Из школы вышли вместе поздним вечером.

У горсада разделились: Степанов со старым учителем пошли дальше по Первомайской, а остальные свернули за Советскую.

Город давно уже спал. Темно — ни луны, ни света в окнах.

— Ты знаешь, Миша, откуда эти названия деревень неподалеку от Бережка: Рясники, Затинники?

— Нет…

Владимир Николаевич, заметил Степанов, любил беседовать с ним о прошлом города, России. Беседовал с удовольствием, отдыхая от бесконечной и отупляющей суеты. В чувстве причастности, слитности с делами народа и его историей черпал новые силы.
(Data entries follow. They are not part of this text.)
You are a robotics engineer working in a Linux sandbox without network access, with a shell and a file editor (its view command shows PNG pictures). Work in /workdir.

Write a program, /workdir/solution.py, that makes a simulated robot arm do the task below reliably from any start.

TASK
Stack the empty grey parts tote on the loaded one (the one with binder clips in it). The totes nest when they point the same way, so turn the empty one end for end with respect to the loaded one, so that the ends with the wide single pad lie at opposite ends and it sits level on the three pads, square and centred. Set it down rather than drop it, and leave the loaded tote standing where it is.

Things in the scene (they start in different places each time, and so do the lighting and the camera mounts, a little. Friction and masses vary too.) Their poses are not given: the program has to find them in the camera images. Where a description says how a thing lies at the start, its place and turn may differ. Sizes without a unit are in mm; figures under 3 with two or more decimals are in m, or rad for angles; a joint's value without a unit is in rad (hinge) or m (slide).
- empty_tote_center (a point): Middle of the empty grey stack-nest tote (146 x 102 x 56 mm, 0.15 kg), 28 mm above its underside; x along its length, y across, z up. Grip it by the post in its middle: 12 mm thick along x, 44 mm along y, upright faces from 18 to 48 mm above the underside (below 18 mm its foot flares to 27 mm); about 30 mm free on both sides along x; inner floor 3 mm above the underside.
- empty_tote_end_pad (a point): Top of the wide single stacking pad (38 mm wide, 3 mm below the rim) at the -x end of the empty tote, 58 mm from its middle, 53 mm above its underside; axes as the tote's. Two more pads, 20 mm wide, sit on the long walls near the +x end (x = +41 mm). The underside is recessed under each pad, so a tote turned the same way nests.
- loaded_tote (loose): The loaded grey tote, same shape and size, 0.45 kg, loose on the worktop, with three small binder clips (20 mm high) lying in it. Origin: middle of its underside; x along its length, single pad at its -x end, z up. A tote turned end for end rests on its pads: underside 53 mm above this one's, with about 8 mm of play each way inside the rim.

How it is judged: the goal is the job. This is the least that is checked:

— Мало кто знает, представь себе… На Бережке, как тебе известно, был Воскресенский монастырь. Монастыри — тоже известно — обносились стенами. Деревянными, кирпичными… А у нашего был еще простой тын. В какую седую старину уходит его история! Деревня за тыном — Затинники.

Когда старый учитель рассказывал о своих находках, небольших в общем открытиях, разрозненное и разбросанное связывалось в одну цепочку, давно забытое восстанавливалось, далекое становилось близким. Из маленьких камешков, как мозаика, создавалась постепенно величественная картина.

— Рясники — село, которое имело отношение к монахам, людям в рясах… Ты не обратил внимания: на Тихоновской церкви монастыря очень высоко прилеплено что-то вроде кельи с небольшими окошечками?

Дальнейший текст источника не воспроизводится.